Читать «О том, что видел: Воспоминания. Письма» онлайн - страница 19

Корней Иванович Чуковский

Съезжу в Витебск, в Могилев, — Пусть похвалит Гумилев.

В одном из стихотворений Оцупа было неграмотное выражение «умеревший офицер», и Георгий Иванов очень потешался над ним, — конечно, за глаза.

Блок говорил, что Оцуп — это не человек, а учреждение, и расшифровывал его так: Общество Целесообразного Употребления Пищи. Как-то я сказал моему другу Вове Познеру, что на слово «Оцуп» нет рифмы. Но для Познера не существовало слов, которые невозможно зарифмовать. Подумав минуту, Познер сказал мне следующие две строчки:

Николай Авдеевич Оцуп — Он сует прилежно в рот суп.

И действительно, Оцуп прилежнейше совал себе в рот суп, и не только суп. Никогда не забуду одной сцены, в которой он показал себя во всем своем блеске. Мы, студенты, стояли в очереди на кухне Дома искусств, у кухонного стола. Дело в том, что нам как учащимся дважды в неделю полагалось по дополнительной осьмушке фунта хлеба. По-нынешнему осьмушка — пятьдесят граммов, т. е. один ломтик. Наша уполномоченная, Марья Сергеевна Алонкина, уехала за хлебом, а мы стояли и ждали. Мы ждали уже больше часа, когда явился Оцуп, плотный, румяный, напудренный, с толстыми ляжками и икрами, в отличном пиджаке, в франтовских полуботинках с острыми носками, и, кивнув кое-кому из нас головой, постучал в дверь людской.
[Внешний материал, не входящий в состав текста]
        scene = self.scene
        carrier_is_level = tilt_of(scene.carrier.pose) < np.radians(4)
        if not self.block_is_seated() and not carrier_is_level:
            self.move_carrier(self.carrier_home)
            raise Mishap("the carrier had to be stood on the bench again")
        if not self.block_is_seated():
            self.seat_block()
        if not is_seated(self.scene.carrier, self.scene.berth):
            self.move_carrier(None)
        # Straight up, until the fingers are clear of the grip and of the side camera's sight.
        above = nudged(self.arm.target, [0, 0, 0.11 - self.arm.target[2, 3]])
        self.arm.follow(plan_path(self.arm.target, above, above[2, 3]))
В людской при кухне Дома искусств жила некая Марья Васильевна, доставшаяся нам от старого режима, — до революции она жила в этой же людской, так как служила кухаркой у купцов Елисеевых, которым принадлежал дом, ставший потом Домом искусств. Под мышкой Оцуп держал что-то, завернутое в газету. Когда Марья Васильевна вышла на стук, Оцуп развернул перед ней газету, в которой оказалась курица, зарезанная, но не ощипанная. Он попросил Марью Васильевну зажарить ему эту курицу.

— Я вернусь через полтора часа, — сказал он и ушел.
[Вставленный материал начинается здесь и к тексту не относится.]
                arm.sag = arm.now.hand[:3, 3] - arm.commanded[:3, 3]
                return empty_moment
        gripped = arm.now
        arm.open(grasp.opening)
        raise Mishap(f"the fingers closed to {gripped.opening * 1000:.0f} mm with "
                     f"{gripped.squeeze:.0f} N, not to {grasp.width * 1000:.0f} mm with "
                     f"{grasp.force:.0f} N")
Мы продолжали стоять и ждать хлеба. Марья Васильевна растопила плиту, ощипала курицу, вычистила, опалила ее над огнем. Алонкина все не возвращалась с хлебом, и мы продолжали ждать. Курицу стали жарить, и нестерпимо упоительные запахи переполнили просторную кухню. Хлеба все не было.

Наконец вернулся и Оцуп. Он уселся за кухонный стол, перед которым мы стояли в хвосте. Марья Васильевна подала ему курицу на большой тарелке, ножик, вилку. Он вынул из кармана хлеб, завернутый в бумагу, пакетик соли и принялся за еду. У него были крепкие зубы, и куриные кости громко хрустели. Только один раз он оторвал глаза от курицы, посмотрел на нас и сказал:

— Я не могу позволить себе голодать.

Когда он поел и ушел, явилась наконец и наша Марья Сергеевна с хлебом. Она раскромсала пять фунтов хлеба на сорок частей, каждый из нас взял по ломтику и ушел.